Of these, however, Ishmael and the sons of Keturah moved southward into the desert, out of the reach of the cultured Canaanites and the domination of Babylonia. Isaac, too, the son of his Babylonian wife, seemed bent upon following their example. He established himself on the skirts of the southern wilderness, not far on the one hand from the borders of Palestine, nor on the other from the block of mountains within which was the desert sanctuary of Kadesh-barnea. His sons Esau and Jacob shared the desert and the cultivated land between them. Esau planted himself among the barren heights of Mount Seir, subjugating or assimilating its Horite and Amalekite inhabitants, and securing the road which carried the trade of Syria to the Red Sea; while Jacob sought his wives among the settled Aramæans of Harran, and, like Abraham, pitched his tent in Canaan. At Shechem, in the heart of Canaan, he purchased a field, not, as in the case of Abraham, for the sake of burial, but in order that he might live upon it in tent or house, and secure a spring of water for his own possession.
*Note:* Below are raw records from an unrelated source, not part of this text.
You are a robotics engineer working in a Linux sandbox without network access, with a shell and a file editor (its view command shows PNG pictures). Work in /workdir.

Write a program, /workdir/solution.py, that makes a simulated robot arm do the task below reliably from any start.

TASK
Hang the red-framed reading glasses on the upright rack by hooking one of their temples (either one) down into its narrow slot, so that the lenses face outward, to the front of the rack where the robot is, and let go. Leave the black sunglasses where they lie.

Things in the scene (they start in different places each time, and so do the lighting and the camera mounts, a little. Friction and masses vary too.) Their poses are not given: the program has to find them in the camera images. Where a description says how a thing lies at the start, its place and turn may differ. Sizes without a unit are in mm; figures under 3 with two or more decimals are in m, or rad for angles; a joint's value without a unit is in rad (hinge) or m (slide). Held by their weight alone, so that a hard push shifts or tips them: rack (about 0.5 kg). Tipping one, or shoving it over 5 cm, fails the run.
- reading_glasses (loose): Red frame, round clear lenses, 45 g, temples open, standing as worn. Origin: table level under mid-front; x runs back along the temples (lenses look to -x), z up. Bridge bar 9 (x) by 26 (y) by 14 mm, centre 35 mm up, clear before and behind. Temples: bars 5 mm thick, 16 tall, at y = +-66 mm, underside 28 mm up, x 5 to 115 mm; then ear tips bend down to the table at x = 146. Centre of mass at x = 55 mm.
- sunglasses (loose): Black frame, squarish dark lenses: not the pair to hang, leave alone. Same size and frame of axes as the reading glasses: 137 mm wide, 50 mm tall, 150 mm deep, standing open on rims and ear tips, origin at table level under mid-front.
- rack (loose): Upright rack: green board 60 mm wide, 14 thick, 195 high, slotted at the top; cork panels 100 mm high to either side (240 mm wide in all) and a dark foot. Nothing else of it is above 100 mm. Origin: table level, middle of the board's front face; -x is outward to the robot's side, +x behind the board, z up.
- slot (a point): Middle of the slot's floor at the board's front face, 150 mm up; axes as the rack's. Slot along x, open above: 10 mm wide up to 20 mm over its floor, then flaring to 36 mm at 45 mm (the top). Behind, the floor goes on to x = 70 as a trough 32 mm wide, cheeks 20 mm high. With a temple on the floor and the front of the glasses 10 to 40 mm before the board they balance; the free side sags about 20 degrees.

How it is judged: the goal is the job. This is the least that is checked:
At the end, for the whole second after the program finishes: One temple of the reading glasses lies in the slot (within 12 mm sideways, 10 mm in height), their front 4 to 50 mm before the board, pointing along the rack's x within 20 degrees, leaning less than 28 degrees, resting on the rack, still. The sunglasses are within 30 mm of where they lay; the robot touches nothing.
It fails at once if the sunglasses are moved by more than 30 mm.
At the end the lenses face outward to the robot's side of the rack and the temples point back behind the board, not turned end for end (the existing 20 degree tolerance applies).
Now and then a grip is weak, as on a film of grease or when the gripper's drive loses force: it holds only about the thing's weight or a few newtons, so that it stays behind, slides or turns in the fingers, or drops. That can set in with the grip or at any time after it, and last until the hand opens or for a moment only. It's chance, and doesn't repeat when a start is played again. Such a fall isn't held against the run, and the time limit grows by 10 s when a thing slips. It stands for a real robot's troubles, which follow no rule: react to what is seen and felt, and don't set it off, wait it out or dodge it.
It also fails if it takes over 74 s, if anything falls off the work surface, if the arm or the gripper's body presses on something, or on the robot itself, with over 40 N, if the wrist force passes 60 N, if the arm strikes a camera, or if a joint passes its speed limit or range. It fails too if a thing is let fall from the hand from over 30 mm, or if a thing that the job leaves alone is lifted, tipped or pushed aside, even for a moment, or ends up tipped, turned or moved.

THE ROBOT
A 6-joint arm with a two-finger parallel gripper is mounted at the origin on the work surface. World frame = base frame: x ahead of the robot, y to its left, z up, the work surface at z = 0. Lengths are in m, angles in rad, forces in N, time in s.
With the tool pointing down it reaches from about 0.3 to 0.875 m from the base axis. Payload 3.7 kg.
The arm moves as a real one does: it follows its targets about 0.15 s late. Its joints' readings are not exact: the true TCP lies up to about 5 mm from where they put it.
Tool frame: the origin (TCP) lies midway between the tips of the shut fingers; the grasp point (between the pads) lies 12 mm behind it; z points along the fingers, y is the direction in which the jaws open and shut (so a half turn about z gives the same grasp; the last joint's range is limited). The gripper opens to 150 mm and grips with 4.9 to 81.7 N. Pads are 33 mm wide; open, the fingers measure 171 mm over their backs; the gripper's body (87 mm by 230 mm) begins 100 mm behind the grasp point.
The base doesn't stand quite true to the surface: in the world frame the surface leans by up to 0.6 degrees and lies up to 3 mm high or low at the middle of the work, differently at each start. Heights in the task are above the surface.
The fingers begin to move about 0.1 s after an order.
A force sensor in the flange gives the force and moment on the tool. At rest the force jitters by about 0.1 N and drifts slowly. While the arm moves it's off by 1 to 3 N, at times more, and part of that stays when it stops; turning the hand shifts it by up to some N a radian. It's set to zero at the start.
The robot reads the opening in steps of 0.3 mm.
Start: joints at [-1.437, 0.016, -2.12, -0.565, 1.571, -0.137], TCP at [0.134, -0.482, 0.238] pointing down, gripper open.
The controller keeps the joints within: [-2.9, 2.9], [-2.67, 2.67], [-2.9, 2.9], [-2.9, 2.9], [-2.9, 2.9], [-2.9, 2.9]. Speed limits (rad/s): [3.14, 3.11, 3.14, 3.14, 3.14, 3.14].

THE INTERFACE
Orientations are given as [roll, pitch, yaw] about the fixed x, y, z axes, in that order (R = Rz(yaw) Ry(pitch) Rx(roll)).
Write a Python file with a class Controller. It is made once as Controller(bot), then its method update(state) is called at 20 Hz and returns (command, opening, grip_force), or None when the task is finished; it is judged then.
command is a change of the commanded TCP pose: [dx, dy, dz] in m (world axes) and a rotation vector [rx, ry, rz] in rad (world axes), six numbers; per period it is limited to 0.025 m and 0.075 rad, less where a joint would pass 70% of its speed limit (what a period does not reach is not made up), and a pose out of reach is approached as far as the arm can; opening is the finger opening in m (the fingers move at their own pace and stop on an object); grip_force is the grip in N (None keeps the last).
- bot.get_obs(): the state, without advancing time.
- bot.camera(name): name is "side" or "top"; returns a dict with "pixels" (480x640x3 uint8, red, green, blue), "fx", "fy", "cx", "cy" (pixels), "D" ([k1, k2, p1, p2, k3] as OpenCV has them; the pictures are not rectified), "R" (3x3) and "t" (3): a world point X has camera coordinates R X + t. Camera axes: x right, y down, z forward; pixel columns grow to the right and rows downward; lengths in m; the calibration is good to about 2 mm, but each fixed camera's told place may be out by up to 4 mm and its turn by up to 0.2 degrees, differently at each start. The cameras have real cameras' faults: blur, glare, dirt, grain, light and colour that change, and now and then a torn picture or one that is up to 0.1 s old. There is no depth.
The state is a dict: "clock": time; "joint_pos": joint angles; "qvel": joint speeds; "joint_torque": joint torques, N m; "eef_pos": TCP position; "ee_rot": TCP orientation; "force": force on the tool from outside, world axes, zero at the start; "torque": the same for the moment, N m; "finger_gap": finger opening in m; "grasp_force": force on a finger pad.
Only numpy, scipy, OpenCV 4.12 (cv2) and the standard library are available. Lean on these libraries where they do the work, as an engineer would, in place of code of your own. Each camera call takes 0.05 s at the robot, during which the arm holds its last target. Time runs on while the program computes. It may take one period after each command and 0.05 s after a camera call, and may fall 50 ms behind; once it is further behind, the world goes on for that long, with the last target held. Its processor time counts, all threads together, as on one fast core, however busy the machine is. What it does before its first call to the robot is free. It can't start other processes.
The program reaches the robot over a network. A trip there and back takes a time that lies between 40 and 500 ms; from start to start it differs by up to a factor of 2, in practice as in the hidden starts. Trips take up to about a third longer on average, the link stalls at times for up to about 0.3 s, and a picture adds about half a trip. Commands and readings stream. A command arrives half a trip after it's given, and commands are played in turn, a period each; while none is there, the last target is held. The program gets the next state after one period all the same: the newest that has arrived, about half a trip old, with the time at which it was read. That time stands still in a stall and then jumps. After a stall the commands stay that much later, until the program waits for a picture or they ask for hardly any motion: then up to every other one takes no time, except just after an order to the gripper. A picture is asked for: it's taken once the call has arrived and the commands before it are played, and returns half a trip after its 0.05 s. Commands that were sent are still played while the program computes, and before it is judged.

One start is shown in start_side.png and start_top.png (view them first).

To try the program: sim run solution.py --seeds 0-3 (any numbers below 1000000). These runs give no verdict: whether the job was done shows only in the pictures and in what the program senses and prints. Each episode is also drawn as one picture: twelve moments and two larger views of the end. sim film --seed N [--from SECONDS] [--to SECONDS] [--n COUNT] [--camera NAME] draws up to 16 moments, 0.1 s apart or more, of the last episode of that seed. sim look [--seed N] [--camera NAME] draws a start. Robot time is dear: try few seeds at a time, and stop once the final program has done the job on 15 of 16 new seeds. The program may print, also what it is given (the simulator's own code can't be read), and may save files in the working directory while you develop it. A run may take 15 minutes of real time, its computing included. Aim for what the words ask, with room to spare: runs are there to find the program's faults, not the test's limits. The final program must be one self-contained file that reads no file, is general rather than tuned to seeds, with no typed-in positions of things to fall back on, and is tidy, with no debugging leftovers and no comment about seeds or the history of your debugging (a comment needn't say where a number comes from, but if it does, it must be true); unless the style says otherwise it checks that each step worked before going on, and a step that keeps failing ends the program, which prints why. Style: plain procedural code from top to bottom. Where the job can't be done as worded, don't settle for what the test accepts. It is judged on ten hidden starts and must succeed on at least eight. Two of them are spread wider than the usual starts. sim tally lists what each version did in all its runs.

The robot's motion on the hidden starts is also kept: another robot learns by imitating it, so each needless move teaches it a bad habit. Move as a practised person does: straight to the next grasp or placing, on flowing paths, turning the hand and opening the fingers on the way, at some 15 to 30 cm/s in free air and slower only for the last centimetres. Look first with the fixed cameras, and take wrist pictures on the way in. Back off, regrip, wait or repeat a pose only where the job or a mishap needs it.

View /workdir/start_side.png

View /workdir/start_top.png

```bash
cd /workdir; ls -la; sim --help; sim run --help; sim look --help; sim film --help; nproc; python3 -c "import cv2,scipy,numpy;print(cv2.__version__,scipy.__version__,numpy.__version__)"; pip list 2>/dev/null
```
In Jacob the Israelites saw their peculiar ancestor. His twelve sons became the fathers and representatives of the twelve tribes of Israel, and his own name was changed to that of Israel. The inscribed tablets of early Babylonia have taught us that both Israel and Ishmael were the names of individuals in the Patriarchal age, not the names of tribes or peoples, and consequently the Israelites, like the Ishmaelites, of a later day must have been the descendants of an individual Israel and Ishmael as the Old Testament records assert. Already in the reign of the Babylonian king Ammi-zadok, the fourth successor of Amraphel, the contemporary of Abraham, a high-priest in the district of northern Chaldasa assigned to "Amorite" settlers from Canaan, bore the name of Sar-ilu or Israel.[1]